The OnePassword provider integrates with OnePassword for team-based secret management with advanced access controls.

  • OnePassword CLI (op)
  • OnePassword account
  • Authenticated (see Authentication below)

secretspec supports three ways to authenticate against 1Password.

Section titled “Desktop app integration (recommended for local dev)”

In the 1Password desktop app, open Settings → Developer and enable “Integrate with 1Password CLI”. Once enabled, op calls made by secretspec are unlocked through the desktop app via biometrics (Touch ID / Windows Hello / system password) — no shell session needed and nothing expires from under you.

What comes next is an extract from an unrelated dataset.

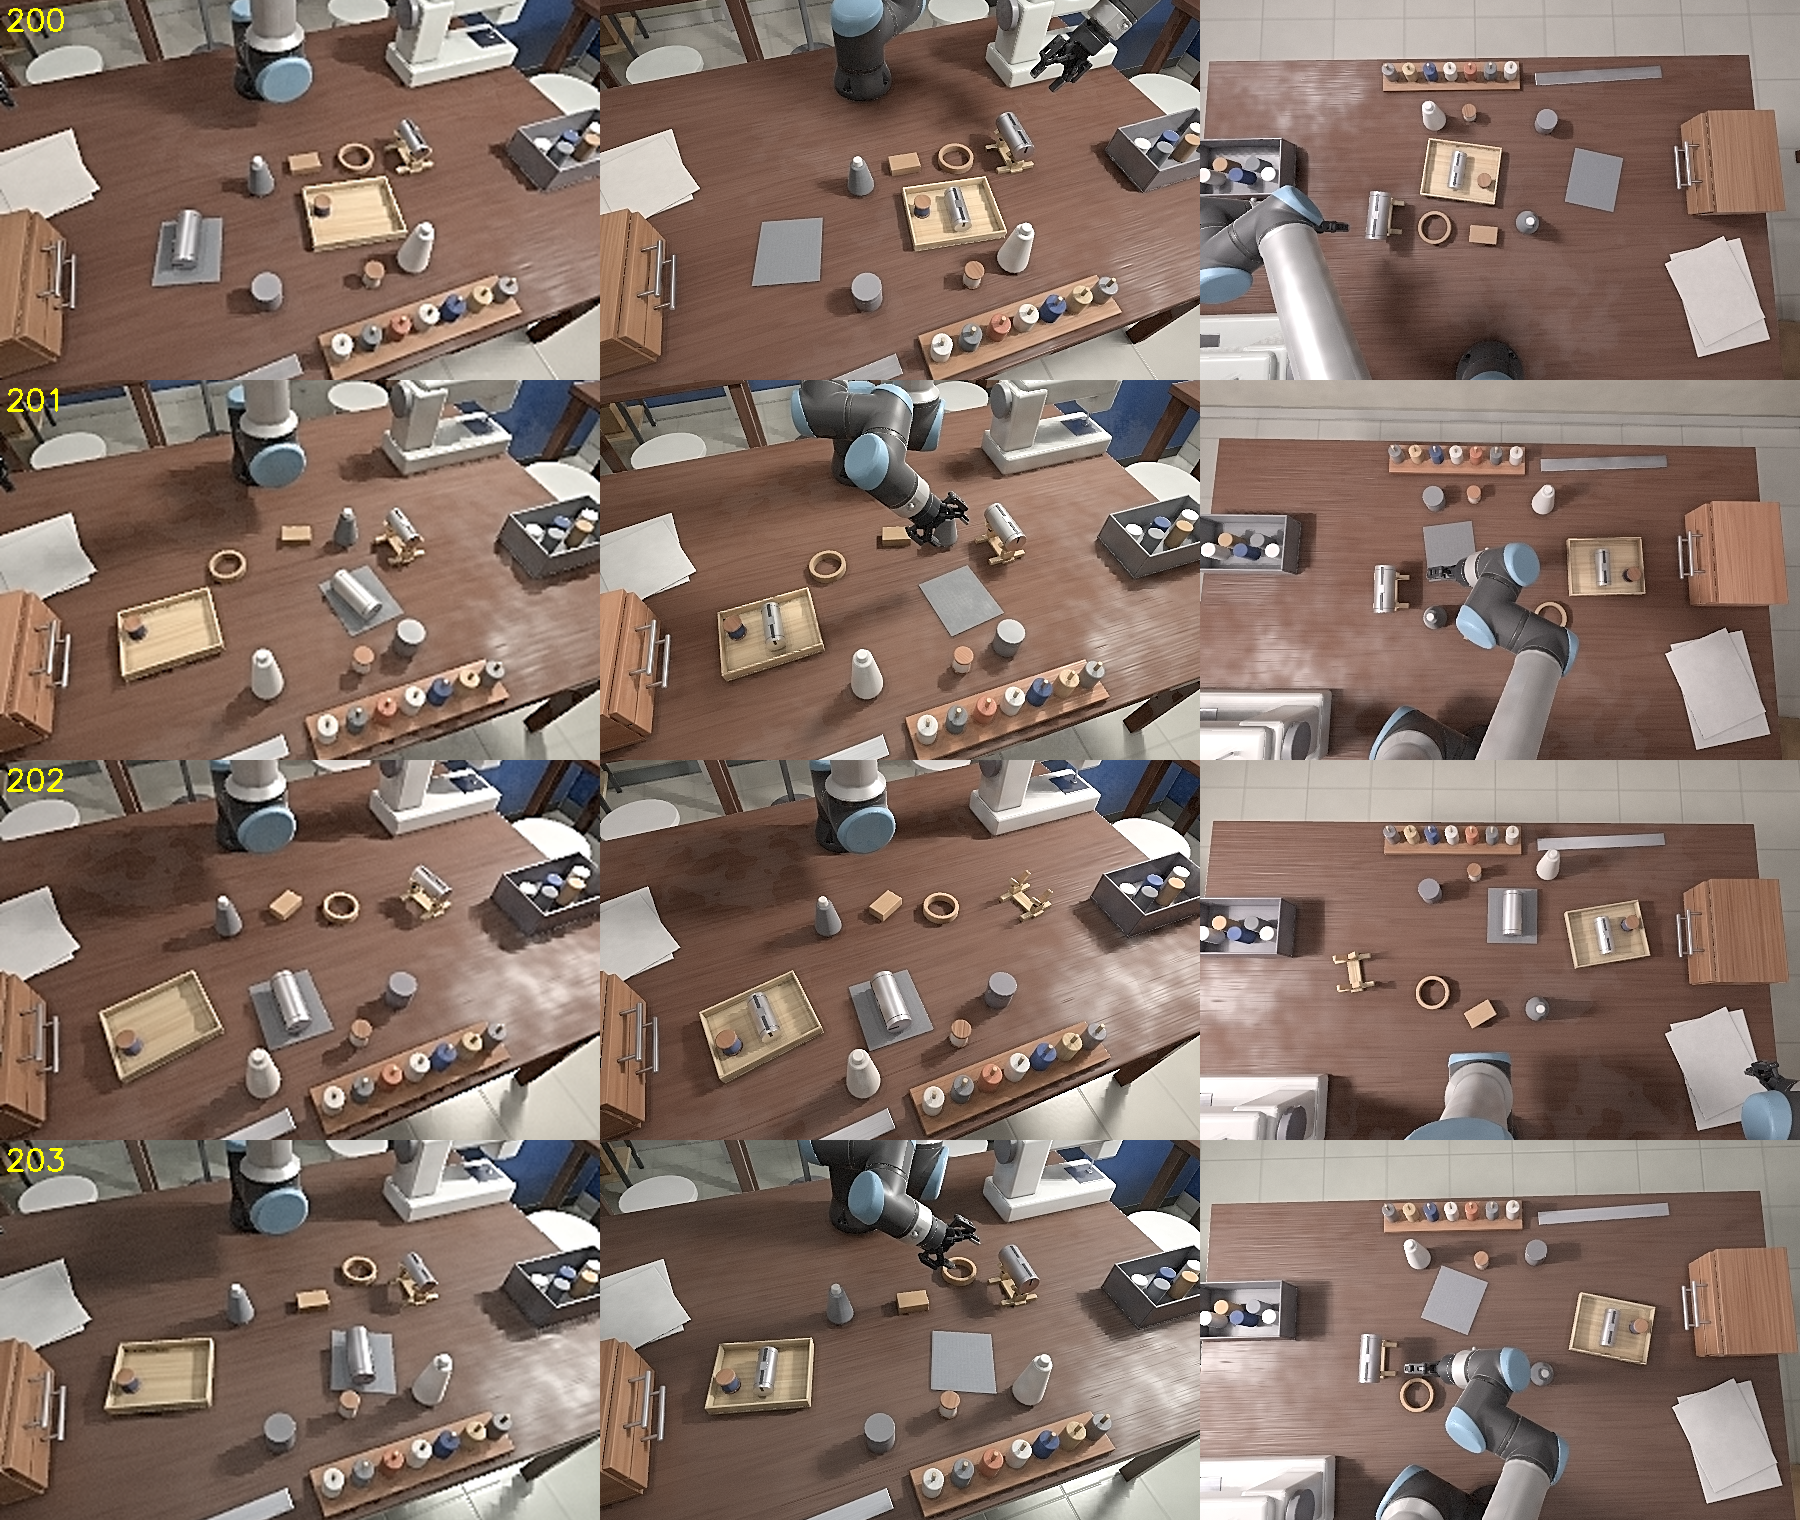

Under desktop integration, op whoami reports account is not signed in even when secret access works, so secretspec probes auth via op vault list instead. It also strips any OP_SESSION_* environment variables from spawned op processes, so a stale eval $(op signin) session in your shell can’t shadow the desktop integration.

On Linux, the desktop integration requires the op binary to be in the onepassword-cli group with the setgid bit set — the desktop app verifies the caller’s GID over its unlock socket. On NixOS this is handled automatically by programs._1password.enable = true. A plain pkgs._1password-cli install (e.g. via nix-env or Home Manager only) does not carry the setgid bit and desktop integration will fail; use the NixOS module, or fall back to a service account token for headless setups.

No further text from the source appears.